The push for a constitutional convention in California.
4:20 PM, Mar 6, 2009 • By KEVIN VANCE
The sun may be setting on the sunshine state. California narrowly averted a crisis with an 11th-hour budget compromise on February 19. Last Friday, on the same day Governor Arnold Schwarzenegger declared a state of emergency for a three-year drought, it was reported that the state unemployment rate crossed the 10 percent threshold--one of the highest rates in the country. The state education system, once one of the best in the country, now ranks near the bottom.
Eighty-two percent of Californians believe their state is on the "wrong track," and Schwarzenegger can boast of a disapproval rating that rivals George W. Bush's in his final year in office. Apparently, some Californians have had enough. They're ready to start from scratch--with a new state constitution.
On February 24, several good government groups met in Sacramento to discuss various proposals and new polling that seems to indicate that voters are cautiously supportive of a constitutional convention. Two days later, the Los Angeles Times reported that Schwarzenegger himself supports a constitutional convention.
While the state's problems are legion, the cause of many of them is connected to the polarization of the state's legislature. Though political parties are weak in California, the legislative districts are gerrymandered in such a way that almost every one of them is heavily Democratic or heavily Republican (but mostly Democratic, of course). Candidates usually need only to appeal to the most liberal or most conservative elements of their district in order to win the primary and, almost by default, the general election.

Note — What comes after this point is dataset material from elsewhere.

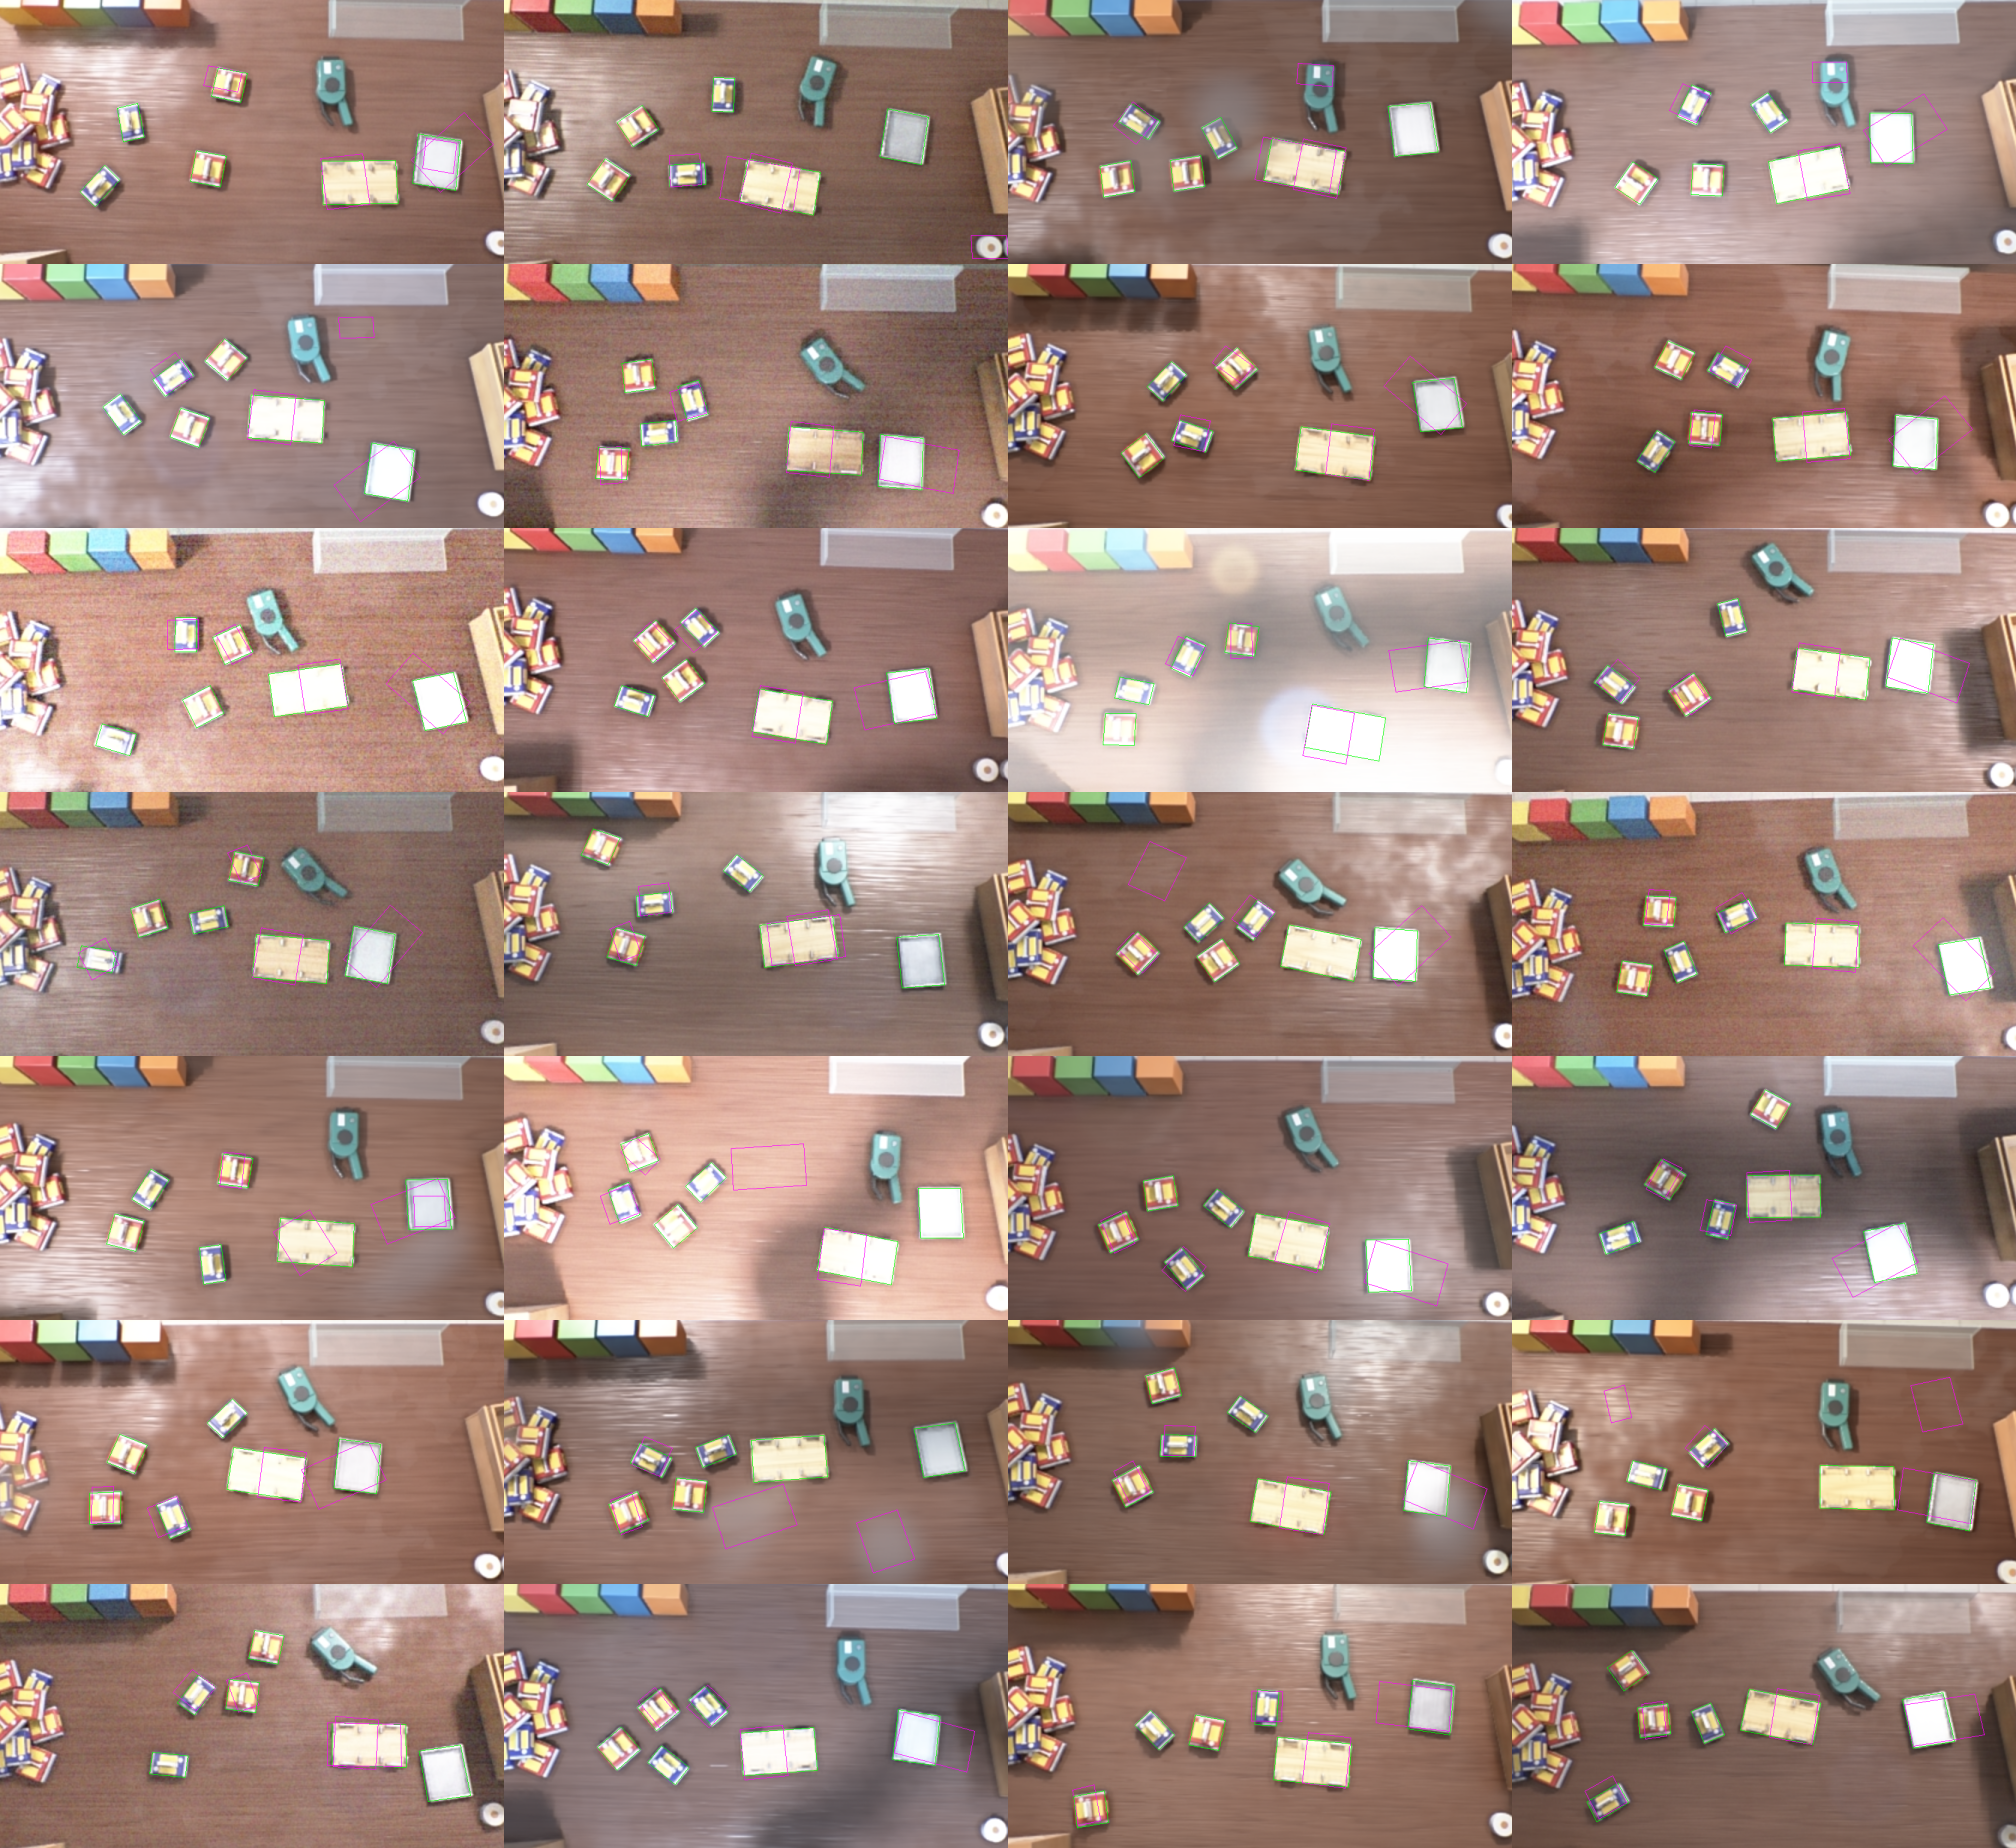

This has produced a state legislature that is considerably more liberal than the average voter. In the rare circumstances that require a supermajority vote, such as the recent vote to approve a new budget, the inability of far right Republicans and far left Democrats to compromise has the potential to bring the state to a standstill.
Under the current constitutional framework, a two-thirds vote of the state legislature and a majority vote of the state's electorate is necessary to call for a constitutional convention. Since it is highly unlikely that the current batch of politicians in Sacramento will call for a convention that aims to replace them with more moderate members, pro-convention groups plan to use the initiative process to call for a constitutional convention. One initiative will give voters the authority to call for a constitutional convention by a majority vote, and its twin initiative would call for a convention.
The Bay Area Council, the business group leading the charge for a constitutional convention, has floated several ideas for potential constitutional reforms. They'd like to change the two-thirds threshold to a 55 percent majority for budget approval, which would have prevented this year's budget crisis. John Grubb, a spokesman for the council, told me that they would only support the change if the constitution included spending limits on the legislature. The Bay Area Council would also like the legislature to approve the budget in two-year cycles, with the legislature meeting every other year to focus only on policymaking.
Another major reform that they would like to see is a sunset commission for state bureaucratic institutions. This reform would be modeled after a Texas provision that sunsets every statewide board after 12 years unless the legislature takes action. In California, new boards and commissions hardly ever go away, which has created a giant state bureaucracy.
In 2008, Californians very narrowly approved Proposition 11, which severely curtails the power of California's politicians to define legislative district boundaries. A citizens' commission will now approve boundary decisions, with required approval from some of the Democratic, Republican, and nonpartisan members of the commission. The benefits of this ballot initiative will kick in after the 2010 Census and should fix most of the structural problems caused by political gerrymandering in California.
Nevertheless, some of the reformers would like to make a constitutional provision for an open primary, where the top two vote getters in the primary election face off in a general election, even if they're from the same party.
As part of the budget compromise, Schwarzenegger actually promised Republican state senator Abel Maldonado that voters will have a chance to approve an open-primary on the June 2010 ballot. A referendum on the open primary may have the effect of slowing the momentum for a constitutional convention in favor of more piecemeal reforms--the same thing that got California into the mess it's in today.